Он не помнил, в который раз он прослушал эту песню. Но это был последний раз. Благодаря тому, что он кликнул повтор не автоматически, а сознательно, благодаря тому, что его подруга внимательно слушала, благодаря тому, что он ощущал ее рядом с собой и, повернув голову, увидел ее сосредоточенное лицо, он освободился от «Даниэля».
– Речь о боли и ранах, которые не залечиваются. Это – всё.
– Какие раны?
– Не раны прощания. Что-то старое, что было между братьями.
В последующие дни он много времени проводил вне дома. Небо сияло синевой, в желто-зеленом лесу багрово пылали клены, и у дома цвели оранжевые и розовые осенние розы. Он работал в саду, часто – вместе с подругой, временами один. Обвалилась стенка вокруг старой яблони, надо было восстановить.

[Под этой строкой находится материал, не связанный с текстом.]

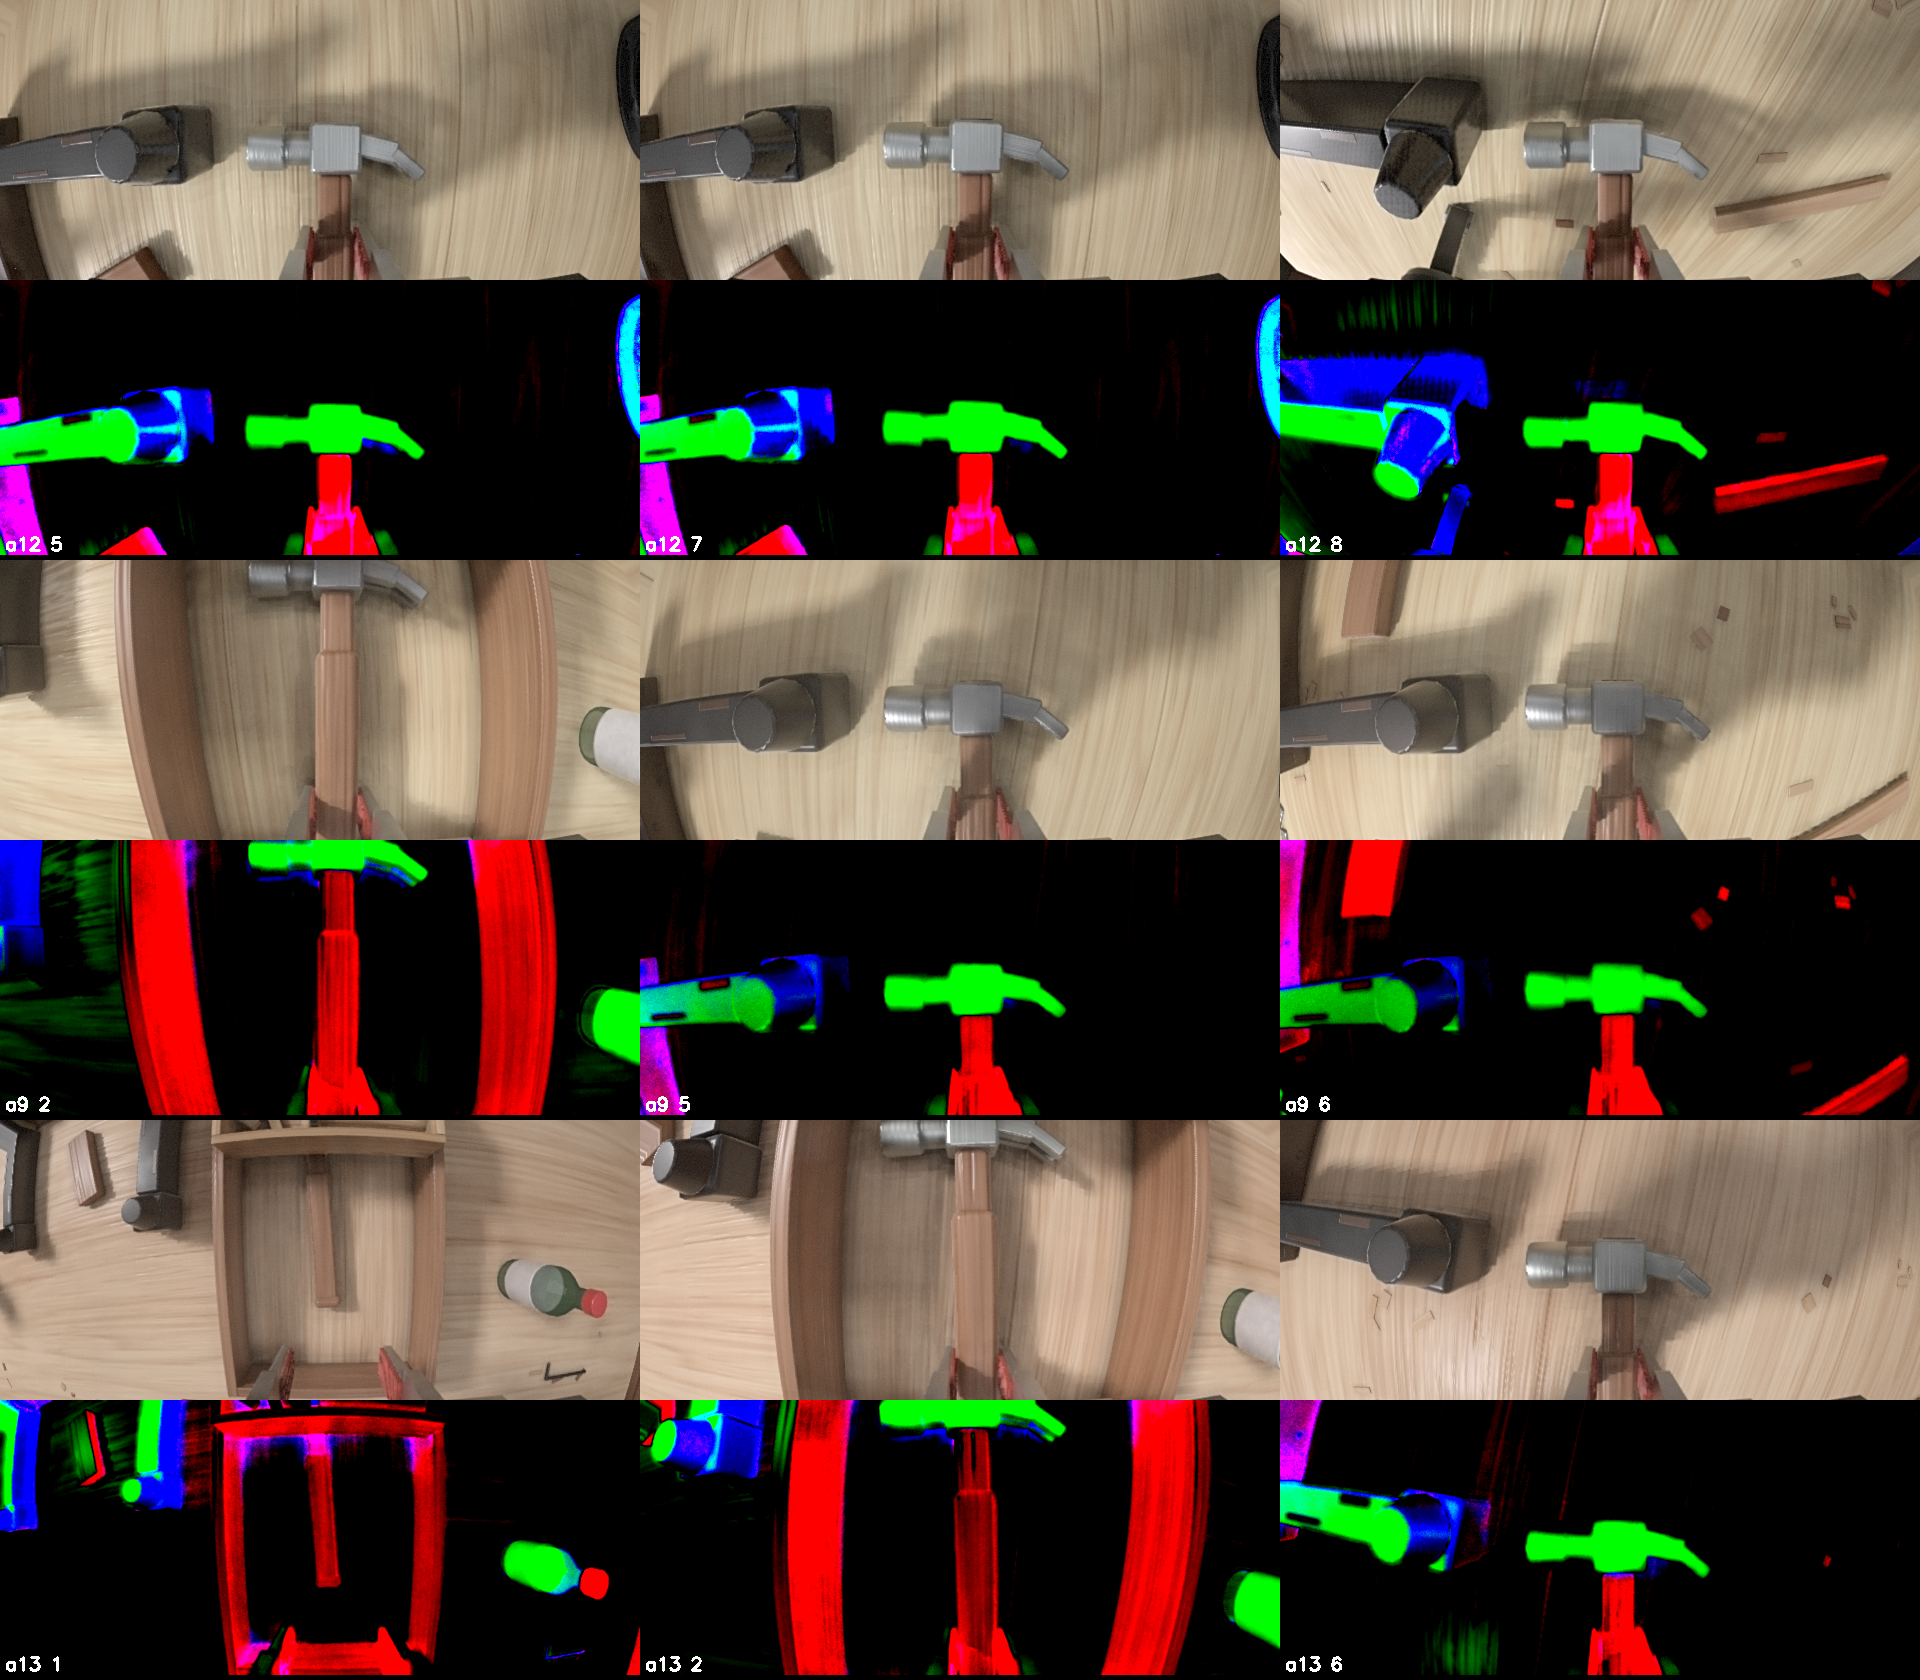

Поработав, он брал собаку и шел с ней гулять. Поблизости было озеро, тропинка бежала вокруг него через лес с множеством поваленных деревьев и больших обломков скал, вдоль ручья, мимо фундаментных стен давно заброшенной мельницы и, наконец, по дамбе, с помощью которой в тридцатые годы и образовали озеро. Он знал эту тропинку, ее ровные участки, крутые подъемы и спуски, труднопроходимые места, знал открывающиеся с нее виды на заросшее кувшинками озеро. Но эта часовая прогулка вокруг озера не была ему скучна, еще и потому, что собака все время вынюхивала и выкапывала что-то новое слева и справа от тропинки и всякий раз с новой радостью убегала от него и возвращалась к нему.
«Что-то старое, что было между братьями», – он вспоминал это, выходя из дома, в саду, в лесу, на озере. Он никогда и мыслей таких не допускал, а если приходилось допускать, вытеснял их. Его брат всегда немножко унижал его, в его жизни между Германией и Америкой усматривал претенциозность, отпускал иронические замечания по поводу его отношений с людьми, недооценивал его профессиональные успехи, хвалил в его книгах второстепенное, не замечая существенного. Делалось это вскользь, и младшему брату всегда требовались какие-то мгновения, чтобы понять, что сказанное лишено всяких оснований, но, когда он это понимал, разговор уже летел дальше. Он намечал себе в следующий раз возразить или при случае и поговорить с братом об этих унижениях. Но ни того ни другого не делал. Когда он приходил, Крис и Дина приветствовали и принимали его, говорили о политике, о социальных проблемах, о литературе и часто сходились во мнениях, и такого мимолетного унижения, казалось, в этот раз не будет – и потом оно все-таки проскальзывало.
Почему? Что было между ними не так? Что он не так сделал? На протяжении многих лет они виделись редко и только в кругу семьи, и он предложил Крису раз в год встречаться и проводить день братского общения. Один раз они это сделали, а потом Крис сказал, что, если брат хочет его видеть, он может посещать его и Дину. И наверное, когда мать умерла, а братья и сестры решили раз в год встречаться, Крис тем более не видел причин, помимо общей встречи, еще отдельно встречаться с младшим братом. У него была большая семья: трое детей и шесть внуков. Ему хватало.